Хорошо еще, что мы не втюрились. Вот вам и Берточка. Суламифь с Соломоном – он посмотрел на меня».
Слухи, слухи, слухи разбивают недавние иллюзии еще до встречи с врагом. Говорят, что «начальник обороны южного отдела крепости генерал-майор Кренке перешел к немцам, унося с собой массу сведений о крепости, планы, чертежи и прочее. Вот вам и высший офицер русской армии! А сколько еще немцев сидит у нас в армии!» Все не так. Начальник инженеров крепости полковник Короткевич с группой офицеров выехал на автомобиле осматривать передовые укрепления .Они напоролись на наступавшую немецкою роту. Короткевич убит, погиб еще офицер, двое ранены, один попал в плен. Как молния по гарнизону слух — инженеры «изменили». Что до генерал-майора А.К. Кренке, то он отошел из крепости вместе с войсками. Но у почти стотысячного гарнизона Новогеоргиевска подорвано доверие к высшему командованию.
Подорвано стихийно в солдатской массе и по знанию фактов среди начальствующего состава действующей армии. Как заметил А.А. Брусилов в своих «Воспоминаниях» о событиях 1915 года: «Повторяю: я славы не искал, но проливая тогда солдатскую кровь во имя Родины, теперь я имею право желать, чтобы хотя бы история достойно оценила моих самоотверженных героев – солдат и офицеров. В память погибших воинов я пишу эти строки, а не для прославления своего имени. Мир праху дорогих усопших боевых товарищей! Мне было обидно за мою дорогую армию… Конечно, эти записки увидят свет, когда я уже сойду с арены, до славы земной мне будет весьма мало дело, но скрывать свои переживания от будущей России не считаю себя в праве ввиду того, что карьеризм, личные интересы, зависть, интриги загубили общее русское дело. Да не будет так в будущем!» Тягостные известия кругами расходились по необъятной стране. Вести из Галиции были вдвойне, втройне обидны: ведь именно здесь в 1914 году побеждал русский солдат. 11 июня 1915 года французский посол Палеолог записывает: «В течение последних нескольких дней Москва волновалась, серьезные беспорядки возникли вчера и продолжаются сегодня. Движение приняло такие размеры, что пришлось прибегнуть к вооруженной силе. На знаменитой Красной площади, видевшей столько исторических сцен, толпа бранила царских особ, требуя пострижения императрицы в монахини, отречения императора, повешения Распутина и пр.».

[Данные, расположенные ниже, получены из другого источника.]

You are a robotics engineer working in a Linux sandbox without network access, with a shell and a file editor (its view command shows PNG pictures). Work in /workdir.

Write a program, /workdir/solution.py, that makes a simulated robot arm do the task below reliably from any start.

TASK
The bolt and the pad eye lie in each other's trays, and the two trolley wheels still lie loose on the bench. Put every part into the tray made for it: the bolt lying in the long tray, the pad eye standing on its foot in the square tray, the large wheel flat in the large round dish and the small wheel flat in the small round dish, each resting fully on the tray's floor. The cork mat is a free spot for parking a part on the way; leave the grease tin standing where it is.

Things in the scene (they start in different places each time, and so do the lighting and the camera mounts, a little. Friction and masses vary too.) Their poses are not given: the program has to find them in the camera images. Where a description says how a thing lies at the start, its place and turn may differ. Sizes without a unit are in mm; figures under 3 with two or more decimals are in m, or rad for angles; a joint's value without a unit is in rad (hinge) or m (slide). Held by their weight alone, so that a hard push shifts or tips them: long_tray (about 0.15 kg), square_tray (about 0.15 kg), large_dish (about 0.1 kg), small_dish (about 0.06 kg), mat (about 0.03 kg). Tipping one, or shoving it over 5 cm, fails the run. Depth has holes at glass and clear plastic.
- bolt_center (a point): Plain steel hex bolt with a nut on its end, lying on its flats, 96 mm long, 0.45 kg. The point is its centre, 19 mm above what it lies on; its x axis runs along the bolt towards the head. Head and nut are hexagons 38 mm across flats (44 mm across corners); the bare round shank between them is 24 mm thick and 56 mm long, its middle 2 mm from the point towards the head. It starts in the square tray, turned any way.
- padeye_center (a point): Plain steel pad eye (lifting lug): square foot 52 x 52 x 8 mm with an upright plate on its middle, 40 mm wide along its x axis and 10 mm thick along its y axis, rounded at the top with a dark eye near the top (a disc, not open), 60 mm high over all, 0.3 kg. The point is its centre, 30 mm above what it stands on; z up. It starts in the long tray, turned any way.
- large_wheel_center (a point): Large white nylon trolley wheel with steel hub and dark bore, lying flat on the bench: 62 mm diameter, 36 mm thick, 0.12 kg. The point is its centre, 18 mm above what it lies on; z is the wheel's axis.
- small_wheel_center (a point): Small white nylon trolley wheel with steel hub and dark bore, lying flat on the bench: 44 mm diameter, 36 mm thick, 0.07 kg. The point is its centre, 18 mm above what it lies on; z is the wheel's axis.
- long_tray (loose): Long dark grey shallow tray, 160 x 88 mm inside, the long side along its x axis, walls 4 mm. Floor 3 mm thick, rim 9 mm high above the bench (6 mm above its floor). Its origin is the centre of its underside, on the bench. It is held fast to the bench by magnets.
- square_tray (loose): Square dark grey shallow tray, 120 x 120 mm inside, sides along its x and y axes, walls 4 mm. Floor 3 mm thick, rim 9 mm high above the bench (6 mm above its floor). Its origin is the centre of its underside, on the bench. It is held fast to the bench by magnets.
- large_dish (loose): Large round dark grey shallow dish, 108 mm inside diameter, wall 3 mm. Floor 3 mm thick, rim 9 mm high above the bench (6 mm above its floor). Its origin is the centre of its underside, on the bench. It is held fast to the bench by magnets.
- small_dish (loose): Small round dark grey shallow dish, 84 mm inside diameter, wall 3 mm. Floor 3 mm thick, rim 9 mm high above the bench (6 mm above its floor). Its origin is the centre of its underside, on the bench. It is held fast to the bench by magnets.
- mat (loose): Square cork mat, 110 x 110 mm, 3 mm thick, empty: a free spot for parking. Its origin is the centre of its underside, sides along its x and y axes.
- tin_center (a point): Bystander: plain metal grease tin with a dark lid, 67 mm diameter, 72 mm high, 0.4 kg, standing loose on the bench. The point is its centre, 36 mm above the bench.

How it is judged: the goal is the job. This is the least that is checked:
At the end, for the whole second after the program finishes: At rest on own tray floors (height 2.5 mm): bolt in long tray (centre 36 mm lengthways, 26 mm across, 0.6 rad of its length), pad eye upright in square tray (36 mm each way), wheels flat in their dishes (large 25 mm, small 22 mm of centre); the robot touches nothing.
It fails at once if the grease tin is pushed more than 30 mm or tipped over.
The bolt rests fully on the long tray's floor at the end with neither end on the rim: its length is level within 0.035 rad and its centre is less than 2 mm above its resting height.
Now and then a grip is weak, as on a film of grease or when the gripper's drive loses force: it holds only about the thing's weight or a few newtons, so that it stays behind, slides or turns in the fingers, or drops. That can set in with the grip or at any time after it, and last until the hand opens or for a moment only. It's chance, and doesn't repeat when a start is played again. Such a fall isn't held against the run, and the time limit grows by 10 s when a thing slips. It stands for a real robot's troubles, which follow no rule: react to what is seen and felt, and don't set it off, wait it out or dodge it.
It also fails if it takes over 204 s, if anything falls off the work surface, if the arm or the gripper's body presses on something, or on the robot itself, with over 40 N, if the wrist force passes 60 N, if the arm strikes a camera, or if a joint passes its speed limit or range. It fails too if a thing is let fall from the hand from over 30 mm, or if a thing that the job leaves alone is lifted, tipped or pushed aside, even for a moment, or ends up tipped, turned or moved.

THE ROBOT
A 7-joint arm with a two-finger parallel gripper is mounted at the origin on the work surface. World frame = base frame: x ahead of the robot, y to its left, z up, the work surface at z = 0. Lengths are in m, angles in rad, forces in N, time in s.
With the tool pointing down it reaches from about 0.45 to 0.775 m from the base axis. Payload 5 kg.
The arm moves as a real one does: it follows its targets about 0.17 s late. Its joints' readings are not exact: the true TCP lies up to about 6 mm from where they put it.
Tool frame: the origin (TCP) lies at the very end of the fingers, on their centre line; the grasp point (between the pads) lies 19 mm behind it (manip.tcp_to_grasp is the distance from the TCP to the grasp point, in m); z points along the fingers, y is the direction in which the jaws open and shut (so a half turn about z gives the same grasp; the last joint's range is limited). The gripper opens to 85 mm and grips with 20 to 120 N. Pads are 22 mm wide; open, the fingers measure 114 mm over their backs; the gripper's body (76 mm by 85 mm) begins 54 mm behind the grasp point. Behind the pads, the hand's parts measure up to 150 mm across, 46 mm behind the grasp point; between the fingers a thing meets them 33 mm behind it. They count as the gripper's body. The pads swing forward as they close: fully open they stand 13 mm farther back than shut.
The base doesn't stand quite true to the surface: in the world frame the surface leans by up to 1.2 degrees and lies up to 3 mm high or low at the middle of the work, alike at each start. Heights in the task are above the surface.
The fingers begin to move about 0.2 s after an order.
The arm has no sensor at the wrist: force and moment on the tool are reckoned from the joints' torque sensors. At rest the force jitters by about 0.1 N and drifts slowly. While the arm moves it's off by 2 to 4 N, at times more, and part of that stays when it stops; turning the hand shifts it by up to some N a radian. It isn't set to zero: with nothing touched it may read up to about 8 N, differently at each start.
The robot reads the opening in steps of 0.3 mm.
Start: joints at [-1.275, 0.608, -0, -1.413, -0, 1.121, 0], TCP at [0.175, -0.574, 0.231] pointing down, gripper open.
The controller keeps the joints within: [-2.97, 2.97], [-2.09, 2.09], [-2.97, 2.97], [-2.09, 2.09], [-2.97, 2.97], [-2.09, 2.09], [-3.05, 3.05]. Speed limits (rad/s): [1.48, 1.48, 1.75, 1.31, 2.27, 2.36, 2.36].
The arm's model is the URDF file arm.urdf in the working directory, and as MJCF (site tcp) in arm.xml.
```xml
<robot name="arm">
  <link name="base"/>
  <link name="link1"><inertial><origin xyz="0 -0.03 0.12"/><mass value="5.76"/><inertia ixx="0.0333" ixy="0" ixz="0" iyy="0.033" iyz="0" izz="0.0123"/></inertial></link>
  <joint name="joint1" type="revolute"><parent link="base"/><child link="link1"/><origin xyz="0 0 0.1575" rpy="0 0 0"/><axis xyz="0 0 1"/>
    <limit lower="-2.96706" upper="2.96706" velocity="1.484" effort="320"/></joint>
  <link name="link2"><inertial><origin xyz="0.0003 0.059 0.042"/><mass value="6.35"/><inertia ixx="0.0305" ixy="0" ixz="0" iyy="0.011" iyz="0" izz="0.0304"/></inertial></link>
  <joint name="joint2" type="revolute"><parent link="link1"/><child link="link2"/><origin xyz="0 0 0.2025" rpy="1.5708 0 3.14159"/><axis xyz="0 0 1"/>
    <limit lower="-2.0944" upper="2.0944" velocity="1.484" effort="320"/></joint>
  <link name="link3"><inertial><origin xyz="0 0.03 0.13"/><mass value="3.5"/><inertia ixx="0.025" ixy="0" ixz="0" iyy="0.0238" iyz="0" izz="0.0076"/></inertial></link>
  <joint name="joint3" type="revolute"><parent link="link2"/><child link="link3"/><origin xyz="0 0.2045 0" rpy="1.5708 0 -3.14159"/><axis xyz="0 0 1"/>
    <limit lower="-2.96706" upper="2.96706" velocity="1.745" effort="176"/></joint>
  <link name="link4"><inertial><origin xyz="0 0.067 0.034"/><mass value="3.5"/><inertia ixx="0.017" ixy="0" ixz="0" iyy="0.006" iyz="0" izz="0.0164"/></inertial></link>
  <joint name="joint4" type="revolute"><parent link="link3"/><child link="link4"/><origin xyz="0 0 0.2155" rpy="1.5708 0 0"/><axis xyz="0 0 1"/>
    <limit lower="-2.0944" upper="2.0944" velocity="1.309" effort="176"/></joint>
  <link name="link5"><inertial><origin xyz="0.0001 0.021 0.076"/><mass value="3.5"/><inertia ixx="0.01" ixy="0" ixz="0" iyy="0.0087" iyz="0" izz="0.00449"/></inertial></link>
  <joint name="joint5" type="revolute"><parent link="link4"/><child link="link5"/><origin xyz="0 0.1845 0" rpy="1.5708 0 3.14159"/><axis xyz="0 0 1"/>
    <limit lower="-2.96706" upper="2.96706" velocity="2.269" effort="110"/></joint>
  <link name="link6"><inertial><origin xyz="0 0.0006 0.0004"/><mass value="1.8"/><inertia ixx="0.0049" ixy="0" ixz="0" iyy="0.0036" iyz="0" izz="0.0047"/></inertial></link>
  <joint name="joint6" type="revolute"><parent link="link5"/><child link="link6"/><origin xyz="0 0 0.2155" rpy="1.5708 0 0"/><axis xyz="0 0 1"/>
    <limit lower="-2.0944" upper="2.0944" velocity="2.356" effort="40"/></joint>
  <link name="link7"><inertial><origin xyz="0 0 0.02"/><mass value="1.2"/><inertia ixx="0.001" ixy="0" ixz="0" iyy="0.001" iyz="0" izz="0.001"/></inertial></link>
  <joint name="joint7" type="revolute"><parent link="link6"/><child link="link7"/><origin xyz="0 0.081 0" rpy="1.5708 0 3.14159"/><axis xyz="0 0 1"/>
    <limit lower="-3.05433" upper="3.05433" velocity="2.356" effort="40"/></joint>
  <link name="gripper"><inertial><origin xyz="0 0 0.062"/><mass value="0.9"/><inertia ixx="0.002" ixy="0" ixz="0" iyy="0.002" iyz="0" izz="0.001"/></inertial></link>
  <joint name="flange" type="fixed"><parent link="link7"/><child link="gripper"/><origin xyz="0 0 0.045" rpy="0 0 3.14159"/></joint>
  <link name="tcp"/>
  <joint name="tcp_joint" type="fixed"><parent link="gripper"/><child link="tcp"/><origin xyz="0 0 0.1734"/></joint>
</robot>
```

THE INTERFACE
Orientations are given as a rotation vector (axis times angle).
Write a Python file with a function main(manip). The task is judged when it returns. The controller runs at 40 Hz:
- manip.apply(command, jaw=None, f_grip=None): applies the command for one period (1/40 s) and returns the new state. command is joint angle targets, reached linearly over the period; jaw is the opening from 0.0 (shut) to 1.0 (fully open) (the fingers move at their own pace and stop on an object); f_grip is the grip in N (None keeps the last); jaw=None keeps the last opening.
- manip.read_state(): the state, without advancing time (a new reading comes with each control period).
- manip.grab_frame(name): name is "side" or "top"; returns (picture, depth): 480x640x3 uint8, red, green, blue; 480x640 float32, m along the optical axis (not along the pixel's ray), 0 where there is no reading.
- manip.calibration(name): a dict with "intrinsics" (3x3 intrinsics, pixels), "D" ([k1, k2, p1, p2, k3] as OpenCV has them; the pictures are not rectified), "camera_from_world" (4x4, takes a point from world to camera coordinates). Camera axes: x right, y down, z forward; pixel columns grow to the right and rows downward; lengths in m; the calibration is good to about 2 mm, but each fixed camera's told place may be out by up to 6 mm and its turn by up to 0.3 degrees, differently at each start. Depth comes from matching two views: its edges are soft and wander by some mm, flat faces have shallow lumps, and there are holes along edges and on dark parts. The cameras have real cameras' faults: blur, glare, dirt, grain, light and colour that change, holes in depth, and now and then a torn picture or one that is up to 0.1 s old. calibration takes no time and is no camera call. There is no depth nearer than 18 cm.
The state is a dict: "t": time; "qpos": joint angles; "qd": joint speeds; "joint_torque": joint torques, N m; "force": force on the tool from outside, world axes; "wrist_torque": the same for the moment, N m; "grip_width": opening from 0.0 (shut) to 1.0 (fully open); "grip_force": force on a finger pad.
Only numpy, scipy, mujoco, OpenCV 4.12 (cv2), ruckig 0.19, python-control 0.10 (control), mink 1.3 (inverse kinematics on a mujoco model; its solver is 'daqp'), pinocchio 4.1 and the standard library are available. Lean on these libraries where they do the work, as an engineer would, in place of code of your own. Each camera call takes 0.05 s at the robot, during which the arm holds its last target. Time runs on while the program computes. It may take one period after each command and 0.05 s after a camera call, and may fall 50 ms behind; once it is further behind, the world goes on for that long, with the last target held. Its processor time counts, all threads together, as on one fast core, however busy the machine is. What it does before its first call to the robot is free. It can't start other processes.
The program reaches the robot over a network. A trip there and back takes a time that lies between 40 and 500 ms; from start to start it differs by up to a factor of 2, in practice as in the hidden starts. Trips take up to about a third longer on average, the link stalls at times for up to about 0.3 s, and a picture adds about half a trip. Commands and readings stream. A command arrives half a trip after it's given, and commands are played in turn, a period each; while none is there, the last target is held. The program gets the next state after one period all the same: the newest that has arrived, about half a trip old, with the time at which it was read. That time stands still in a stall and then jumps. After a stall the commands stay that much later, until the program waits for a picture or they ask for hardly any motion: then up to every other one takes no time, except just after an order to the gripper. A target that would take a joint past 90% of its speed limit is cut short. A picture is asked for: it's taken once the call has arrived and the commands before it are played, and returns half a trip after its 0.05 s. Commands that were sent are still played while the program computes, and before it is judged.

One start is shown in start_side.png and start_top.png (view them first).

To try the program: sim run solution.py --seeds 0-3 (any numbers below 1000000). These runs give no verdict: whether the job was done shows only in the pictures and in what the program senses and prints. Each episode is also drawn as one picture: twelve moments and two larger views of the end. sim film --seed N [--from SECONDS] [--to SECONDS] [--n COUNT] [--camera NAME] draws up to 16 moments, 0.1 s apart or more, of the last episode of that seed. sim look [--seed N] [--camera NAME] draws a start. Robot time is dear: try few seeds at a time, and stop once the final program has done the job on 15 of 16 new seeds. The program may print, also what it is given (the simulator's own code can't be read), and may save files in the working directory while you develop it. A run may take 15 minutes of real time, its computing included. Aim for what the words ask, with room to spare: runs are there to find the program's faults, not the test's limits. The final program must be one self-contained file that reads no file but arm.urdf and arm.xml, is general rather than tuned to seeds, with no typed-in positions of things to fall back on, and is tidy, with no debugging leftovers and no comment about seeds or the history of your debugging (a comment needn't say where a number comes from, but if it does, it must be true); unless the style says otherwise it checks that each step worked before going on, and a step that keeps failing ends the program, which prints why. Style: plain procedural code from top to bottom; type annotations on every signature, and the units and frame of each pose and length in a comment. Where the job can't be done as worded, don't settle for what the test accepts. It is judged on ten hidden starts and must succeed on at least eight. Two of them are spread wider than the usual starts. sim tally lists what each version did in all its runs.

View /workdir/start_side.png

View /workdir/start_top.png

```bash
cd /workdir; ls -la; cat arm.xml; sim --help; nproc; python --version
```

Описанное послом в Москве повторялось так или иначе во всех городах и городках России. Происходившее тогда очевидцам запомнилось на всю жизнь. Спустя сорок лет, советский генерал-лейтенант НЛ. Соколов-Соколенок писал о настроениях во Владимире: «В домах и на улицах города все более открыто и безбоязненно обсуждались причины неудач на фронте, и чаще всего говорящие связывали их с бездарностью руководства царских генералов, .не щадили несостоятельность и самой царской семьи. Людям было непонятно, как могло случиться, что считавшийся лучшим в мире суворовский русский солдат оказался вдруг без патронов, а передовая русская артиллерия — без снарядов».